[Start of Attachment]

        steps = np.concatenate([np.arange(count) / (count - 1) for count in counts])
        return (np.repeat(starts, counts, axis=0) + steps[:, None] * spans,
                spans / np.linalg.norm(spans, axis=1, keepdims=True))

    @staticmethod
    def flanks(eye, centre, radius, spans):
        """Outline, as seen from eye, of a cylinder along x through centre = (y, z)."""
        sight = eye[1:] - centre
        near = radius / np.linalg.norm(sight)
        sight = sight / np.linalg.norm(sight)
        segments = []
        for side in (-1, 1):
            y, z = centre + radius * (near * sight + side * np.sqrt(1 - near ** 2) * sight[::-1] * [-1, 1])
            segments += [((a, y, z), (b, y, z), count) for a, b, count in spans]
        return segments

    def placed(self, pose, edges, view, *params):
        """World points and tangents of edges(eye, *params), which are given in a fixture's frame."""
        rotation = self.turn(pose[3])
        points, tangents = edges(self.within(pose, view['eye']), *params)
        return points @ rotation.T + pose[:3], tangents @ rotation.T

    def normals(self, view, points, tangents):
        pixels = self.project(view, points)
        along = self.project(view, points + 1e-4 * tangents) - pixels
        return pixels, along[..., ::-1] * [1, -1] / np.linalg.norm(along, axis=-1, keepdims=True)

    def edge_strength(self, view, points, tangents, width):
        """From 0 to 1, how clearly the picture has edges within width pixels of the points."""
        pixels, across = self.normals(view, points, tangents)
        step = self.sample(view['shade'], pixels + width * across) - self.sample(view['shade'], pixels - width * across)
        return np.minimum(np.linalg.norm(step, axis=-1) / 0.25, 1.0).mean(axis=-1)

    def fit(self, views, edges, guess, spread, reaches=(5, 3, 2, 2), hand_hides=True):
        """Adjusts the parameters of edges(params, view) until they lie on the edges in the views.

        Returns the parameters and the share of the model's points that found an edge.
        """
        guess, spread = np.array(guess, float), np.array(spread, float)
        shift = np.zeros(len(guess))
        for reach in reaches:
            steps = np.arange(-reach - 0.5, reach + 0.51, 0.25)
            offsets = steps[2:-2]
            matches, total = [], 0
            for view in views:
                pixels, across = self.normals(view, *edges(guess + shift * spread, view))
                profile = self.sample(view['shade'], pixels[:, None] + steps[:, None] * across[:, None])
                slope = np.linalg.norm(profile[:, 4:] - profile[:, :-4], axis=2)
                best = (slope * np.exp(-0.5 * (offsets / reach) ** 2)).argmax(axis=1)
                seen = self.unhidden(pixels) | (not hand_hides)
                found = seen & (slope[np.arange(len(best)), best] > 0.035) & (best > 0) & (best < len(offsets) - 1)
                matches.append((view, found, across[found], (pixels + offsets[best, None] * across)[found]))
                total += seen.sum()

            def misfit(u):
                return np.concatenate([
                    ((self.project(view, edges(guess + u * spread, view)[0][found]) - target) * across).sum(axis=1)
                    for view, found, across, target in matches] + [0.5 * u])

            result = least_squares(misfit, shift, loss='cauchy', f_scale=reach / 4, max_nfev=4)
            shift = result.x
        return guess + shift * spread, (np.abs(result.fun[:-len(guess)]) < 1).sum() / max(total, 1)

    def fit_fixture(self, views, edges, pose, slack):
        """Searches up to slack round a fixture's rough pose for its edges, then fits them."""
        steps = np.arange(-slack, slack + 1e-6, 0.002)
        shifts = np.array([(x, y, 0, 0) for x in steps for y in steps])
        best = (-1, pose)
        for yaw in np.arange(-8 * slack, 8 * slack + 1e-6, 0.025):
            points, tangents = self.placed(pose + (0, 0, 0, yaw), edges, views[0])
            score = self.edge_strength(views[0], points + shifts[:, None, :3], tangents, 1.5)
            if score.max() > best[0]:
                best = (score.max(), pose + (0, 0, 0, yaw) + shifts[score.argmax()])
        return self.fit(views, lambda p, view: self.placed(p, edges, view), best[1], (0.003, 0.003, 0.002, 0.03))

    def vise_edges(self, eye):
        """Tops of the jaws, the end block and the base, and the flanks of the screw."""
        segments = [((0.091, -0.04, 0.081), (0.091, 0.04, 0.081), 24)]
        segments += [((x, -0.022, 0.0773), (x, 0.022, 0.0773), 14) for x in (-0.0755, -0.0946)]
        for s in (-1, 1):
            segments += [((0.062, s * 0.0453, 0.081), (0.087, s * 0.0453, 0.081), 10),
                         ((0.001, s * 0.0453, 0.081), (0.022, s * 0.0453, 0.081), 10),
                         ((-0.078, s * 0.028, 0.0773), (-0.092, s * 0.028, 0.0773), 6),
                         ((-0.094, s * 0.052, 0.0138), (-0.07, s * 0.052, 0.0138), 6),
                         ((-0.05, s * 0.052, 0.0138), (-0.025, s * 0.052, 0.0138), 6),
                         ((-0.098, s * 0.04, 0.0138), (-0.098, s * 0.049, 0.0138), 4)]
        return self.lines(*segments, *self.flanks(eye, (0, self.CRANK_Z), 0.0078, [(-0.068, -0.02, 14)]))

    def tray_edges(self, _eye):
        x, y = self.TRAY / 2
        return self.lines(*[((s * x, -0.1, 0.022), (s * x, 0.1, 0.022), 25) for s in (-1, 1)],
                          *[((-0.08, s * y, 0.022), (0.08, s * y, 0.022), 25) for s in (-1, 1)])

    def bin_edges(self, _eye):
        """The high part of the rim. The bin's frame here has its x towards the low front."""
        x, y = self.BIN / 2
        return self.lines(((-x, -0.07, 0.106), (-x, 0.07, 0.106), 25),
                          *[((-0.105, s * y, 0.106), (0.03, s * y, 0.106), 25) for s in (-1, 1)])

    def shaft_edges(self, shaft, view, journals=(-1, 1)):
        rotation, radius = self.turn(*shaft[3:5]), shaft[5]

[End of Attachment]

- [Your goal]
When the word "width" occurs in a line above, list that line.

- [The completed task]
    def edge_strength(self, view, points, tangents, width):
        """From 0 to 1, how clearly the picture has edges within width pixels of the points."""
        step = self.sample(view['shade'], pixels + width * across) - self.sample(view['shade'], pixels - width * across)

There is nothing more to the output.